Global Storms hitting Re-Insurance industry. To mitigate, higher costs, lower growth and margins, m&a could be a route for the companies. Listed re-insurance companies include, Alleghany Corporation (Y US), Axis Capital Holdigs (AXS US), Reinsurance Group of America (RGA US) and Everest Re Group (RE US).  

2017 was the worst year on record for re-insurance companies. Hurricanes such as Harvey, Irma and Maria caused over $135bn worth of damages according to Munich Re. Already this year Moody’s assess total damages of $17-22bn according to CNBC. Further they note;

“We were close to $10 [billion] to $15 billion on Friday. The flooding is more extensive than we had anticipated, and the storm was slow moving. It hung over the Carolinas a lot more than was expected,” said Mark Zandi, chief economist at Moody’s Analytics. He said the number could be adjusted based on further flooding, as some rivers are not expected to crest until later in the week. Moody’s said Florence is among the 10 costliest hurricanes

All of this post massive forest fires around the world, enormous Typhoon Mangkhut in Asia this past w/e. SCMP writes;

One assessor estimated that claims could exceed US$1 billion, which would make Typhoon Mangkhut the most destructive storm in local history. 

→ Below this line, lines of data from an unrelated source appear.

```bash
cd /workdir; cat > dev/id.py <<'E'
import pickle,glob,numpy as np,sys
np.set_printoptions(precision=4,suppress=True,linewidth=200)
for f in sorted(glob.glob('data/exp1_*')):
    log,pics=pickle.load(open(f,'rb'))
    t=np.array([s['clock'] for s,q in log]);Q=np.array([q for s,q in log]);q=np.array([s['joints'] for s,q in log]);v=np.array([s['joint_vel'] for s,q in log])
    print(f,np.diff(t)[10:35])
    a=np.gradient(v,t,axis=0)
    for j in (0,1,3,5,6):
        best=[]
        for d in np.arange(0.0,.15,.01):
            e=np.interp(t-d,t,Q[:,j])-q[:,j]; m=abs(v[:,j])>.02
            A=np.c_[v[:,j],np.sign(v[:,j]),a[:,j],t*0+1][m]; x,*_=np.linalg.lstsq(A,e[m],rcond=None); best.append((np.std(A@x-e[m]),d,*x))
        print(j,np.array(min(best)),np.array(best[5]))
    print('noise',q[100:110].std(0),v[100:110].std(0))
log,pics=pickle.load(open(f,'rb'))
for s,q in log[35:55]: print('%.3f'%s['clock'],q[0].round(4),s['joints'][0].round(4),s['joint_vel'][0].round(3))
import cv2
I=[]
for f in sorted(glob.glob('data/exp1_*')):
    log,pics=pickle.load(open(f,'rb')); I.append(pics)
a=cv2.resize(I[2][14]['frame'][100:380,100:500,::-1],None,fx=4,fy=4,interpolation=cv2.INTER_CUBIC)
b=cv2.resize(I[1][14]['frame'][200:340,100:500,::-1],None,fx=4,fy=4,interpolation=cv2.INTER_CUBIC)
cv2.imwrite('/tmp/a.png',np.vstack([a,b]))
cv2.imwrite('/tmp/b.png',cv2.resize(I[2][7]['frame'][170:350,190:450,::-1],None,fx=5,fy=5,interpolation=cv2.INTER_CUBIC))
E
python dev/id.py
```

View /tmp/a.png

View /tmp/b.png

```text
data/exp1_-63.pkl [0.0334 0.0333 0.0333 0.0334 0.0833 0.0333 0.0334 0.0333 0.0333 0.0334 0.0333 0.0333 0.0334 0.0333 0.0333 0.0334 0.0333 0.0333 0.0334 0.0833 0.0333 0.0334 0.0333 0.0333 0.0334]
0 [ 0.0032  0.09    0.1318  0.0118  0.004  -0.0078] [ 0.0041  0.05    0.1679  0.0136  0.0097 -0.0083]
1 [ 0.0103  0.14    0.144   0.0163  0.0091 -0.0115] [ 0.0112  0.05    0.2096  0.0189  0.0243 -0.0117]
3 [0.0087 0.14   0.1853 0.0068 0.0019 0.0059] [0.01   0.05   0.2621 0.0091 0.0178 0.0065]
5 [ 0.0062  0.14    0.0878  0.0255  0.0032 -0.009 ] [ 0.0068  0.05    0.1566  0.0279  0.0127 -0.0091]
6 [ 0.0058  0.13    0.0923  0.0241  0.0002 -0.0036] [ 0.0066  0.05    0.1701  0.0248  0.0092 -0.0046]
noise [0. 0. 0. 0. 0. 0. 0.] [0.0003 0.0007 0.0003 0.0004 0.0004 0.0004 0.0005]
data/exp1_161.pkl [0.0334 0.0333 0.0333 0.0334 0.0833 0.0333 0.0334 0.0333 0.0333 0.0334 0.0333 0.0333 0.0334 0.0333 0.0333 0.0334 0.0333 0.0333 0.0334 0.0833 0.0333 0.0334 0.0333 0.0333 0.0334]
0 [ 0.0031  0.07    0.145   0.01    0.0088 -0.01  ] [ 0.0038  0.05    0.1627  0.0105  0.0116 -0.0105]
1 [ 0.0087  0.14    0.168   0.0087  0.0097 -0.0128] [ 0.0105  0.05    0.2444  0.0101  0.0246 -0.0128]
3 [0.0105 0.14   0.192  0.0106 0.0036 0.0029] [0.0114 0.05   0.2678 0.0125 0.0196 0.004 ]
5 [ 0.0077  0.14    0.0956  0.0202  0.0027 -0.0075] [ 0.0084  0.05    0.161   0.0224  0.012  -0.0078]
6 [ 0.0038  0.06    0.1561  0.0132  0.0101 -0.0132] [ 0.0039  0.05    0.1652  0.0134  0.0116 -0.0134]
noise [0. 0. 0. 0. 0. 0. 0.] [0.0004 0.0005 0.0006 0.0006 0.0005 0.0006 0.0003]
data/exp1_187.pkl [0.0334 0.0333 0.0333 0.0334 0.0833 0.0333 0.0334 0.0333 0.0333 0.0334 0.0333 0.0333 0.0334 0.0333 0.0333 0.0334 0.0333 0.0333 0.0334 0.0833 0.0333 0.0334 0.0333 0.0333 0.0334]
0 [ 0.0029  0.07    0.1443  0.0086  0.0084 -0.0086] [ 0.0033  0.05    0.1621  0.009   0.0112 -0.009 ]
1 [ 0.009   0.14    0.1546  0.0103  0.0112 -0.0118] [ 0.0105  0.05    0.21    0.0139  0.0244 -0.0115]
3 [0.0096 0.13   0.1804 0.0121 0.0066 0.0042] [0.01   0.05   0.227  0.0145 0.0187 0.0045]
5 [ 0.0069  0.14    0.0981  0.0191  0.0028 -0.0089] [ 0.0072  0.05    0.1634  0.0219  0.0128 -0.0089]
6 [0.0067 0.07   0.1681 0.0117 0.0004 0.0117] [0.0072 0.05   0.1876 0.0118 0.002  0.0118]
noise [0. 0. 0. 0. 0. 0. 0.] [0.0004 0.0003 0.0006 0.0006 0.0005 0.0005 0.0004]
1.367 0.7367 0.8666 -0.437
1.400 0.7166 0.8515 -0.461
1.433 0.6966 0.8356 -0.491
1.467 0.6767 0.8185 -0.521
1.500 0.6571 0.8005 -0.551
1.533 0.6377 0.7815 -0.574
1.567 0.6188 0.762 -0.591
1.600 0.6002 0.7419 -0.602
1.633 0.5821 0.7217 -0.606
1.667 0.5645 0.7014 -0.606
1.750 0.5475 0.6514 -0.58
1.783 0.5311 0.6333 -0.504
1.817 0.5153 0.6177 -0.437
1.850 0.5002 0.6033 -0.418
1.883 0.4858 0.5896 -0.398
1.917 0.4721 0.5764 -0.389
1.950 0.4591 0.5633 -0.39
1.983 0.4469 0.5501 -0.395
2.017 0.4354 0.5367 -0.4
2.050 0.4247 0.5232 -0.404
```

All of this has led to higher losses and lower margins for re-insurance companies. Historically, huge losses have meant steep increase in rate increases. This does not seem to be the case going forward with rate increases of 0-5% in 2018 and expected same in 2019.  Reuters points out the cause of this, increased competition from other investors such as hedge funds;

The problem is that new investors like hedge funds are increasingly underwriting catastrophe risk, as an alternative to stocks and bonds. They are unlikely to go away, barring a more severe catastrophe. Analysts at RBC reckon losses would need to exceed $100 billion this year to push up rates. That leaves reinsurers facing a period of lean years. On average they can now expect a 30 percent operating margin from underwriting catastrophe risk, nearly half the level five years ago, according to RBC.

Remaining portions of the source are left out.